7. Proof of insurance
You will need to provide proof of insurance (usually in the form of a declarations page) before you can drive off the lot in your new car. And depending on the lender, you may need to carry certain coverage or deductibles. For instance, some lenders will allow $1,000 comprehensive and collision deductibles, while others set a maximum deductible of $500.
If you already have an auto insurance policy, your new car might be automatically covered by your existing policy for a certain amount of time, but this means the coverage you have on your current policy will extend to your new vehicle.
For instance, if you have liability-only coverage on your current policy, you’ll have liability-only coverage on your new vehicle.
While you’re crunching the numbers related to a new car, you should also consider how much it will cost to insure. It’s a good idea to compare auto insurance quotes before signing on the dotted line. Don’t settle on the first quote you receive, either. Getting multiple quotes can help you find the insurance company with the most competitive premium.
8. Down payment
It may go without saying, but make sure to bring your preferred method of payment when you’re ready to make a down payment on a car and apply for your loan.
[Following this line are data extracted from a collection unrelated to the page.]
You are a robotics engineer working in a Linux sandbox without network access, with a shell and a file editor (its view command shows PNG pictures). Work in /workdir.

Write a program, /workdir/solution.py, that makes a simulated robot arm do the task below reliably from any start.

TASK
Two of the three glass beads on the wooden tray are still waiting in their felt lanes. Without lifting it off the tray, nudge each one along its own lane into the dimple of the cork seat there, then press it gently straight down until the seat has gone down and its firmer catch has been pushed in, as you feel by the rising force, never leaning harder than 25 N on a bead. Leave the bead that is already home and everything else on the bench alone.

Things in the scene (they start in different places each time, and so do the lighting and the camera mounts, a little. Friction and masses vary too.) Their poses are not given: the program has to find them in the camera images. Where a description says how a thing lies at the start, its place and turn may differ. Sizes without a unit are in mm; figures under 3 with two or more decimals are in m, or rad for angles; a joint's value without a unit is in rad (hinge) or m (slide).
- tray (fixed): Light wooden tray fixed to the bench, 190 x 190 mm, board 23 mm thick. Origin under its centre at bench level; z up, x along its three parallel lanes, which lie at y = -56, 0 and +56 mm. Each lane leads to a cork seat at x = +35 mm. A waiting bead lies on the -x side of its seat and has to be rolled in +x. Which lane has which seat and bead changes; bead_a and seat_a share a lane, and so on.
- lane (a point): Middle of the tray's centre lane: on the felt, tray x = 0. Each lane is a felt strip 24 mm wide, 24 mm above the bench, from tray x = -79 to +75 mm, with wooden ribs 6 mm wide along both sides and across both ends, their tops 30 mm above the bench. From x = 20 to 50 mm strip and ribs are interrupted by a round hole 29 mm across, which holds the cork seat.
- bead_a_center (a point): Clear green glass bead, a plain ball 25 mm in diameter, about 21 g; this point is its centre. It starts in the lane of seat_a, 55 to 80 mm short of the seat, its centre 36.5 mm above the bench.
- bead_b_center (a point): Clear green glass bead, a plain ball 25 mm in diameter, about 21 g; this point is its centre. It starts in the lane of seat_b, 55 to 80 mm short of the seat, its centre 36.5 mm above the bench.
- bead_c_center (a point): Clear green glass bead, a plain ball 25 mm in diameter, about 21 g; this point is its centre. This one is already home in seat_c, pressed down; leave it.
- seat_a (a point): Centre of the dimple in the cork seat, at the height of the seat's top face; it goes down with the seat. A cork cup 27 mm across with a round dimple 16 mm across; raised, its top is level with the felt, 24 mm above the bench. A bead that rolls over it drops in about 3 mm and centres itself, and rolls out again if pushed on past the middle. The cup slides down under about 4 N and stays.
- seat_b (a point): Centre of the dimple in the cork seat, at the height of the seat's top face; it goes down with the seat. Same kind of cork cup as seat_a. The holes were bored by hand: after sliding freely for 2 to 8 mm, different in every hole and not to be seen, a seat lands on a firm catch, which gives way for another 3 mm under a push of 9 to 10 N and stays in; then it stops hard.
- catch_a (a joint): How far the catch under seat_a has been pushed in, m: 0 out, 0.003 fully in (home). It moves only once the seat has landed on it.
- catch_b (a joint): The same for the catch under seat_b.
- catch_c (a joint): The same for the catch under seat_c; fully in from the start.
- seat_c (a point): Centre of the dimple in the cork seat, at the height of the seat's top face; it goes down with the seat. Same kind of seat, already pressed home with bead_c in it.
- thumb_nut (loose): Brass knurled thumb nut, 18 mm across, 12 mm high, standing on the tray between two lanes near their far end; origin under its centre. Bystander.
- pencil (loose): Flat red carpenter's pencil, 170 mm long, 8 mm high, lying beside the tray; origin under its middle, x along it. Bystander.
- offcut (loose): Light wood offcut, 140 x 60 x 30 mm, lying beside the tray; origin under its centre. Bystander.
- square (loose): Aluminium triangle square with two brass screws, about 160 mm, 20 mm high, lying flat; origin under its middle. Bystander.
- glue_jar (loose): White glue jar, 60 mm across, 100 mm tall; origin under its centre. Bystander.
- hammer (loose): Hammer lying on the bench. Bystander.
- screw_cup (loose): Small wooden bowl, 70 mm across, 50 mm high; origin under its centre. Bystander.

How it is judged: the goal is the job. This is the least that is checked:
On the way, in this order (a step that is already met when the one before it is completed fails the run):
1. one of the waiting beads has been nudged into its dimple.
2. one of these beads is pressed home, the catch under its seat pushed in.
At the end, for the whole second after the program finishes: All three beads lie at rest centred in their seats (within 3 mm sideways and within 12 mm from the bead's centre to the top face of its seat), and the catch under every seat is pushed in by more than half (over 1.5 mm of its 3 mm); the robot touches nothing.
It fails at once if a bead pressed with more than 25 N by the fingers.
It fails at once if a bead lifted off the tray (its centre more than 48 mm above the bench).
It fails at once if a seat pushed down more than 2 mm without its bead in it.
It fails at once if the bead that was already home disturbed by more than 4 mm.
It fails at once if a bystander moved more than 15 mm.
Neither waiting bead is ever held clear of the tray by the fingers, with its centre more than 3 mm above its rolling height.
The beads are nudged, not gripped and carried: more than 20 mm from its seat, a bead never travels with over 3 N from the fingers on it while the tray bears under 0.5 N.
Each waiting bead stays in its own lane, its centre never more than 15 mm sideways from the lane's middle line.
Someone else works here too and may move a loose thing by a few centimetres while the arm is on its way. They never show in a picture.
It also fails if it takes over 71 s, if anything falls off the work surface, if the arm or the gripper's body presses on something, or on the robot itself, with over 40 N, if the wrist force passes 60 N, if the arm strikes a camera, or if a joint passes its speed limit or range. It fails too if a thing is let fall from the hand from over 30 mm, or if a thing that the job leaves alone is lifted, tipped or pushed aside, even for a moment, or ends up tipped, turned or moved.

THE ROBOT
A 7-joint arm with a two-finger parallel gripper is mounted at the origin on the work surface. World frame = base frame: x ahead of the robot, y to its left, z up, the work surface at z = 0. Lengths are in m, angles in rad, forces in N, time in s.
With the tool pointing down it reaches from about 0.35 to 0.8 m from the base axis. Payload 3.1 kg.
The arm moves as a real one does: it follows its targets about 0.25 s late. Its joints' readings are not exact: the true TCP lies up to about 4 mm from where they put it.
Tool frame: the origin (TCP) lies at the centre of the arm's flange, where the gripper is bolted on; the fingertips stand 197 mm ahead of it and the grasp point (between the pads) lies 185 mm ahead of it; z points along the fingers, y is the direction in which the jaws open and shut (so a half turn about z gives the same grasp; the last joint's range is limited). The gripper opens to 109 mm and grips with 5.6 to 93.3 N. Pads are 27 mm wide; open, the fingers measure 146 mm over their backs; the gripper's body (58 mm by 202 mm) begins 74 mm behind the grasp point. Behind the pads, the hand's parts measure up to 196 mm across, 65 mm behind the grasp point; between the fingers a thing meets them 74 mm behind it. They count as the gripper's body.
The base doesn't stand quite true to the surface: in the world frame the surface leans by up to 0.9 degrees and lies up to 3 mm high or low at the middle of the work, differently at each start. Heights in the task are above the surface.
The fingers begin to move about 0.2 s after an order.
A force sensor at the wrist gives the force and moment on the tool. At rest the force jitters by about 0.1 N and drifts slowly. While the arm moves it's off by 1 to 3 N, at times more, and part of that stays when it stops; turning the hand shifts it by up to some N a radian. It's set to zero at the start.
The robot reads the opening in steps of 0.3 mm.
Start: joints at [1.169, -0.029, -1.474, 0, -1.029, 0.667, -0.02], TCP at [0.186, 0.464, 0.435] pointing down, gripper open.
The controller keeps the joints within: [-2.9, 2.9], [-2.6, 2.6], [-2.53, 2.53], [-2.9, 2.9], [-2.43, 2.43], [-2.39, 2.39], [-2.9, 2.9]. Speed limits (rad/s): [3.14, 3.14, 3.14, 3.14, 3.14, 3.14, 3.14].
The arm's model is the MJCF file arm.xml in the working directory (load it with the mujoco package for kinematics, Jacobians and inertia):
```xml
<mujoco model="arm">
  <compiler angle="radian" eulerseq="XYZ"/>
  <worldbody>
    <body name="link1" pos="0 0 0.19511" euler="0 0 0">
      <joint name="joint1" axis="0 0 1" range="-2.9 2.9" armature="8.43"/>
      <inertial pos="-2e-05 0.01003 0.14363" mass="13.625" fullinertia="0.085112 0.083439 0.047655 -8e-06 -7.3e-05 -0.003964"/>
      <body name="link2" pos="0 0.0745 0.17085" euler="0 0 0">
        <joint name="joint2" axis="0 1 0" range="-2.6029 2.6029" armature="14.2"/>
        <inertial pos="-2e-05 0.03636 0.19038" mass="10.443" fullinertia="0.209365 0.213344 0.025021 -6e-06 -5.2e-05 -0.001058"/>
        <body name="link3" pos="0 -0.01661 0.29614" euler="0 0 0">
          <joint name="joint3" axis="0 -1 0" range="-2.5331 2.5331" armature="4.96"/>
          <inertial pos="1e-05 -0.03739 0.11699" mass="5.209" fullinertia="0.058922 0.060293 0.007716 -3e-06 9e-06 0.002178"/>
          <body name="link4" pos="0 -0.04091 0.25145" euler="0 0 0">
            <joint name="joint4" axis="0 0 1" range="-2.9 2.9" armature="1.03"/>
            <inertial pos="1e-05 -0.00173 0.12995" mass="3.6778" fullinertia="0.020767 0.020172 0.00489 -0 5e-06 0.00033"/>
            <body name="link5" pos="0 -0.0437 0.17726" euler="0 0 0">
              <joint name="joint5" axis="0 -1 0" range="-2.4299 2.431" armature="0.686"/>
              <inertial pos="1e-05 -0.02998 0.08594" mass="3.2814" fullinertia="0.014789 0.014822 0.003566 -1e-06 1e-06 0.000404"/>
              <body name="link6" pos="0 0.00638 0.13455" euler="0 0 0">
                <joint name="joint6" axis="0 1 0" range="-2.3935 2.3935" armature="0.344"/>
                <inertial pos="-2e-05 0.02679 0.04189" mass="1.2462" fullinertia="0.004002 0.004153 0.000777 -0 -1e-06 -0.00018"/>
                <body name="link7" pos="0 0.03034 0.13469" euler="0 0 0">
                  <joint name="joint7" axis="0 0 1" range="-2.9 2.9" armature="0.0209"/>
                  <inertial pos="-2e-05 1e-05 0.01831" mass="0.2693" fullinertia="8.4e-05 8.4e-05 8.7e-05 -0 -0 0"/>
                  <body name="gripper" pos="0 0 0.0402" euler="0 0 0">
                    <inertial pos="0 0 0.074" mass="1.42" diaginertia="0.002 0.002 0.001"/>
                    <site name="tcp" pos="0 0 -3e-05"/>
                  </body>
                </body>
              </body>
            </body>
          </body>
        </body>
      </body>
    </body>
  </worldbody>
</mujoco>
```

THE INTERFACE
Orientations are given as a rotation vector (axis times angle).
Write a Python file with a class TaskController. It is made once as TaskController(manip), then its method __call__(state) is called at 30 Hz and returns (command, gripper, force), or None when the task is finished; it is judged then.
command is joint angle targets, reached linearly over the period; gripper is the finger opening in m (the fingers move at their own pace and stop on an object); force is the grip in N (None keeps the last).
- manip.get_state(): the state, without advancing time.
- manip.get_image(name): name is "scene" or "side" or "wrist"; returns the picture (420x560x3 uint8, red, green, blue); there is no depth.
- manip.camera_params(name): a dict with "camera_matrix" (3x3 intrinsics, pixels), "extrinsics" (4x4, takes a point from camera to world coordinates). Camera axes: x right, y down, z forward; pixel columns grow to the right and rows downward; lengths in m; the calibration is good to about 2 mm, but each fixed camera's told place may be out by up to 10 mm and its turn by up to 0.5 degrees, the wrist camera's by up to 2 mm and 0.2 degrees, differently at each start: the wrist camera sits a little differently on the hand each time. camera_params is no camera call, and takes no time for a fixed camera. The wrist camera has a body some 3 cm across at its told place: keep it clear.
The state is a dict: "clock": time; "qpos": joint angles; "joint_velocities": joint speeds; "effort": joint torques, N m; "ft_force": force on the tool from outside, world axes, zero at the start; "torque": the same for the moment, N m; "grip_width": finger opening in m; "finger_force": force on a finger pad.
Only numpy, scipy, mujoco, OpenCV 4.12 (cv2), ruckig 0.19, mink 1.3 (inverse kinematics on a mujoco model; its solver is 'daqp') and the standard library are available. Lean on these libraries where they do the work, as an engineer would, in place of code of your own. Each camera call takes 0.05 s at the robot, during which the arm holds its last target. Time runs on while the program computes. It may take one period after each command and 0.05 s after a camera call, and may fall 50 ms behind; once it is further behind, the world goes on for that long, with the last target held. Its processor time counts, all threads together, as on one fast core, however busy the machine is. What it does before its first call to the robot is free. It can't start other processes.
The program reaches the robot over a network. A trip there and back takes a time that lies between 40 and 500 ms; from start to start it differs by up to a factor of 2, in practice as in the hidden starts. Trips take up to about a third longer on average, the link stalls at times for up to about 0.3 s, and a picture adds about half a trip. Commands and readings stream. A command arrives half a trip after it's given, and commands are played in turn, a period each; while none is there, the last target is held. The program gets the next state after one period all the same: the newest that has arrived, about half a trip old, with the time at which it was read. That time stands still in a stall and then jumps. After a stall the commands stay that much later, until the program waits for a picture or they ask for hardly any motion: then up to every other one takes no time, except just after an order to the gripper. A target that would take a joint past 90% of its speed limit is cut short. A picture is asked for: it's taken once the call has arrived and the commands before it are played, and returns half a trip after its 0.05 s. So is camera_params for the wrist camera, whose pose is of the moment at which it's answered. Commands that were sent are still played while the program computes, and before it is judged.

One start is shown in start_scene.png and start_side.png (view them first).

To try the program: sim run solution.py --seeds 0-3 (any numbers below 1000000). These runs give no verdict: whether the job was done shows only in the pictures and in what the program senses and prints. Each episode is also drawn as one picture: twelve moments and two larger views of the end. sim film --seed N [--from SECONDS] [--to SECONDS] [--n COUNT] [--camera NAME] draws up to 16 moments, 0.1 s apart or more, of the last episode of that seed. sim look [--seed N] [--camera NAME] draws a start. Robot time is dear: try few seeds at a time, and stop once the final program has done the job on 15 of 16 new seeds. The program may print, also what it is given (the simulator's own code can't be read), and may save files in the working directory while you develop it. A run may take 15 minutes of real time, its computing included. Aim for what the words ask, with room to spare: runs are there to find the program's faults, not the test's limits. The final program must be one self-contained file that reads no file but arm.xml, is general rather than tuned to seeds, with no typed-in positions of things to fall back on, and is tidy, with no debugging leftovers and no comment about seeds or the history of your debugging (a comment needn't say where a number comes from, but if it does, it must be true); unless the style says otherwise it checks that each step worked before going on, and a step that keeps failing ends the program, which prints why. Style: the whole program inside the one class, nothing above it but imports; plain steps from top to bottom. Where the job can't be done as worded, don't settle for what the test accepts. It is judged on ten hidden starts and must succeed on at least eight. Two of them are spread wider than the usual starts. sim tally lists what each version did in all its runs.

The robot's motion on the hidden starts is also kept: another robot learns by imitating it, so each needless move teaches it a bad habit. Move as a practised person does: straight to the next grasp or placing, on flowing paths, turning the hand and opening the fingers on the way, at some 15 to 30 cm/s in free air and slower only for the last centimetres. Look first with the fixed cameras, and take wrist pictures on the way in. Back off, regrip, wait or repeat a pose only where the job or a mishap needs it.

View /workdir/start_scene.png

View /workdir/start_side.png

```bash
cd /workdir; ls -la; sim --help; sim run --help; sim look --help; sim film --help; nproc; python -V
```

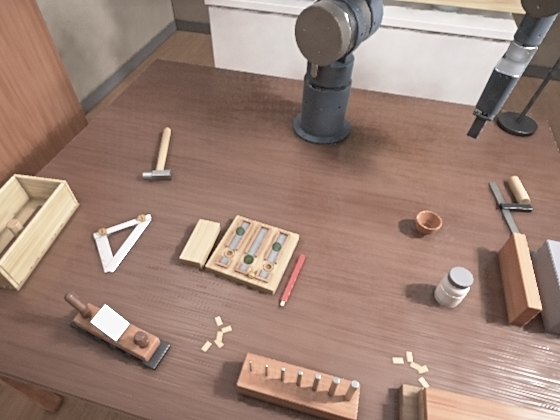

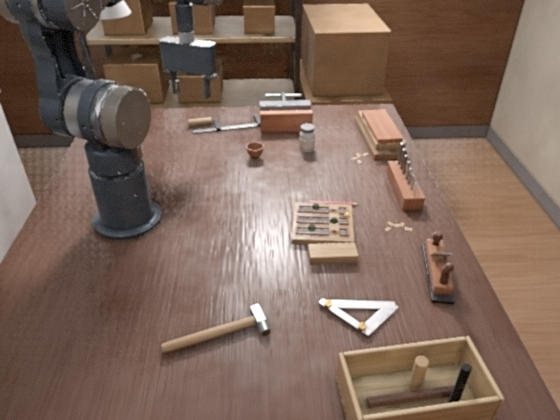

This may include:
- Cash
- Personal check
- Cashier’s check
- Credit card
- Debit card
- Preapproved car loan
- Personal loan
If you’re planning on using a credit or debit card, ask the dealer if they accept this form of down payment, if there’s a cap on how much you can charge and if there are extra fees involved. Also, check with your card issuer to see if there is a limit to the amount you can charge in a single transaction. The last thing you want is to find out at the dealer that you can only charge $2,000 a day when the total down payment is $5,000.